(Natural News) It’s not often that you’ll find a Natural News writer defending McDonald’s. After all, we’ve been calling them out for their toxic junk food for years now. Nonetheless, right is right and wrong is wrong, and we always endeavor to highlight the truth, even when that truth happens to vindicate McDonald’s – albeit in only one small way.

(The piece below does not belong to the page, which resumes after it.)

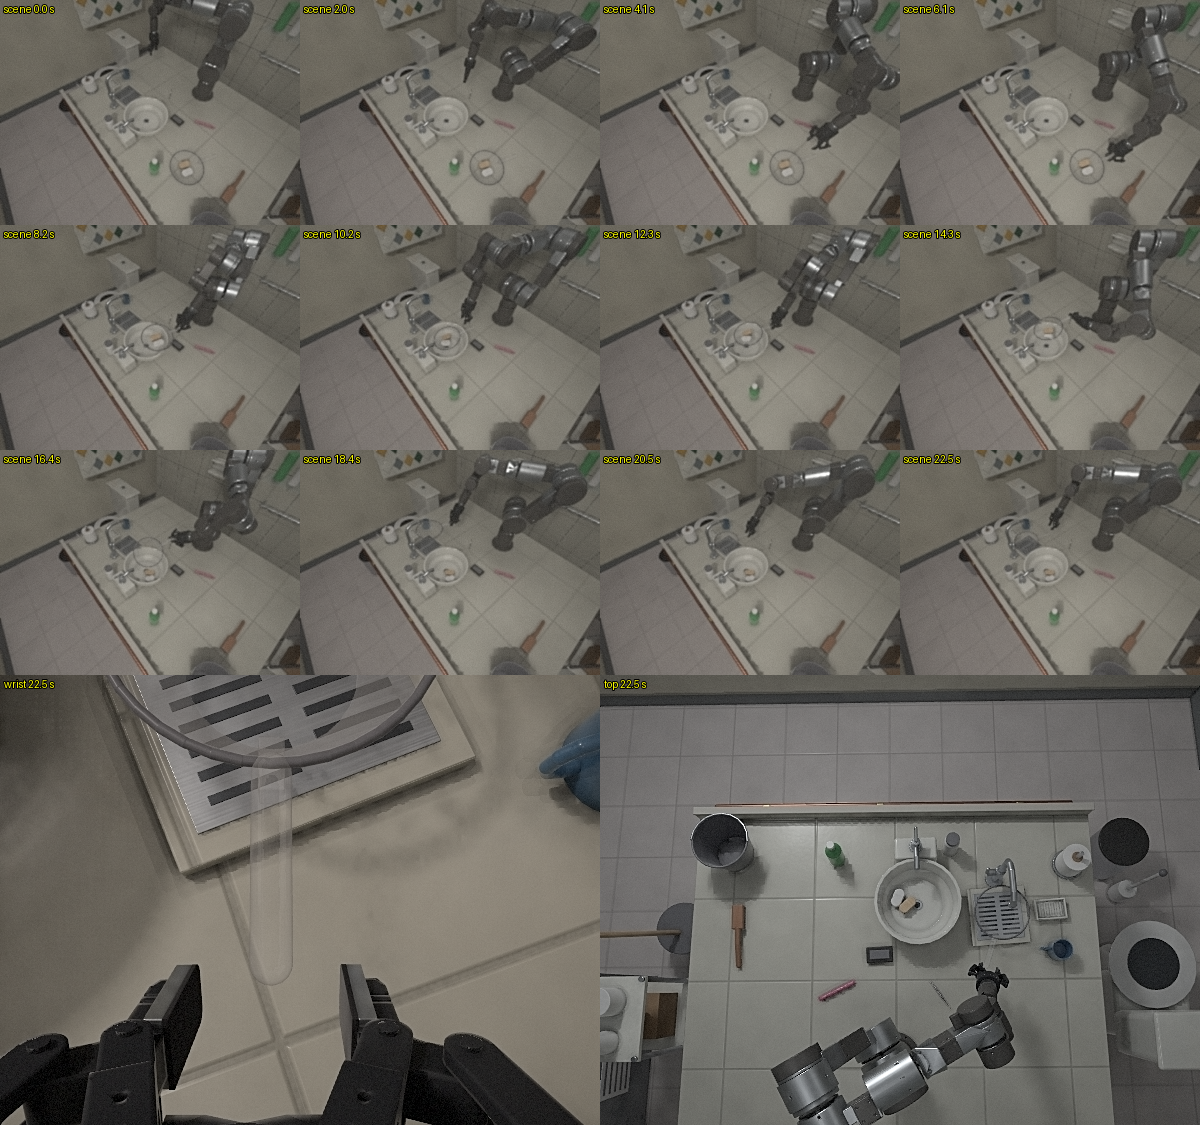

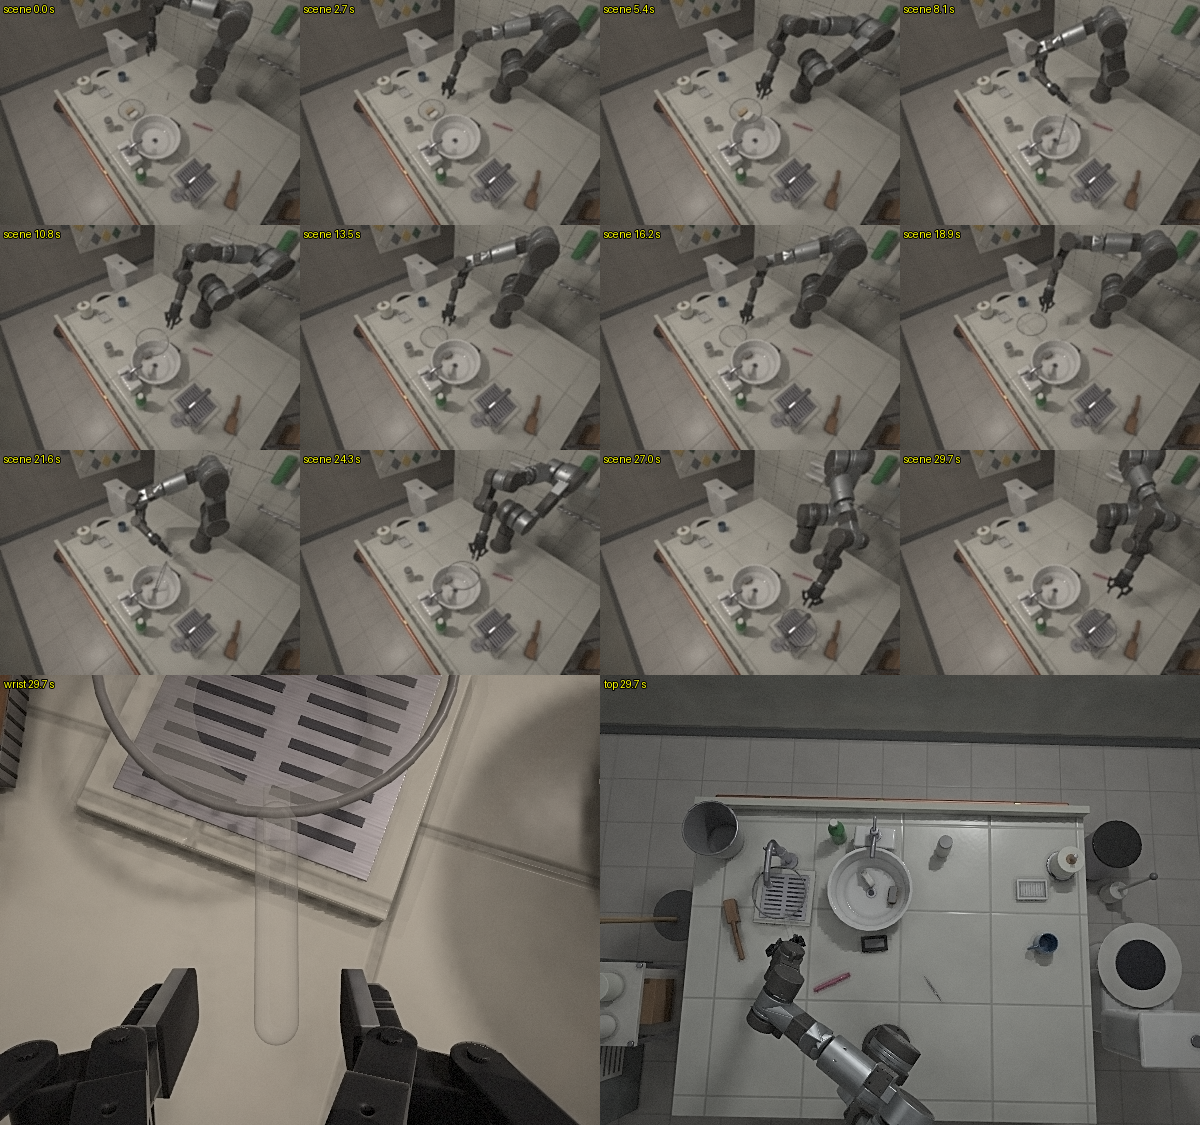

If you regularly watch documentaries you will almost certainly have seen Morgan Spurlock’s 2004 doccie, Super Size Me. Spurlock became an overnight success with his film which showed the (apparently) devastating results of eating nothing but McDonald’s for 30 days, three times a day. Having consumed around 5,000 calories a day for the duration of the experiment, Spurlock gained 24 pounds and his body mass index increased by a staggering 13 percent. He also claims to have experienced mood swings, sexual dysfunction and – this is where it gets tricky – damage to his liver. He was also noticeably shaky (trembling) after the 30 days.
It took Spurlock 14 months of being on a strictly vegan diet to shed the extra pounds and return to his formerly healthy self; he claimed to have been “in a good spot” healthwise prior to the experiment.
Super Size Me garnered Spurlock a Grand Jury prize at the Sundance Film Festival, an Academy Award nomination and his very own show on CNN.
But a comment that Spurlock let slip recently during a #MeToo rant/confession about how he has been sexually harassing women for years, has cast serious doubts on the truthfulness of his claims about the impact of eating McDonald’s foods for a protracted period of time – particularly with regard to the damage he supposedly sustained to his liver.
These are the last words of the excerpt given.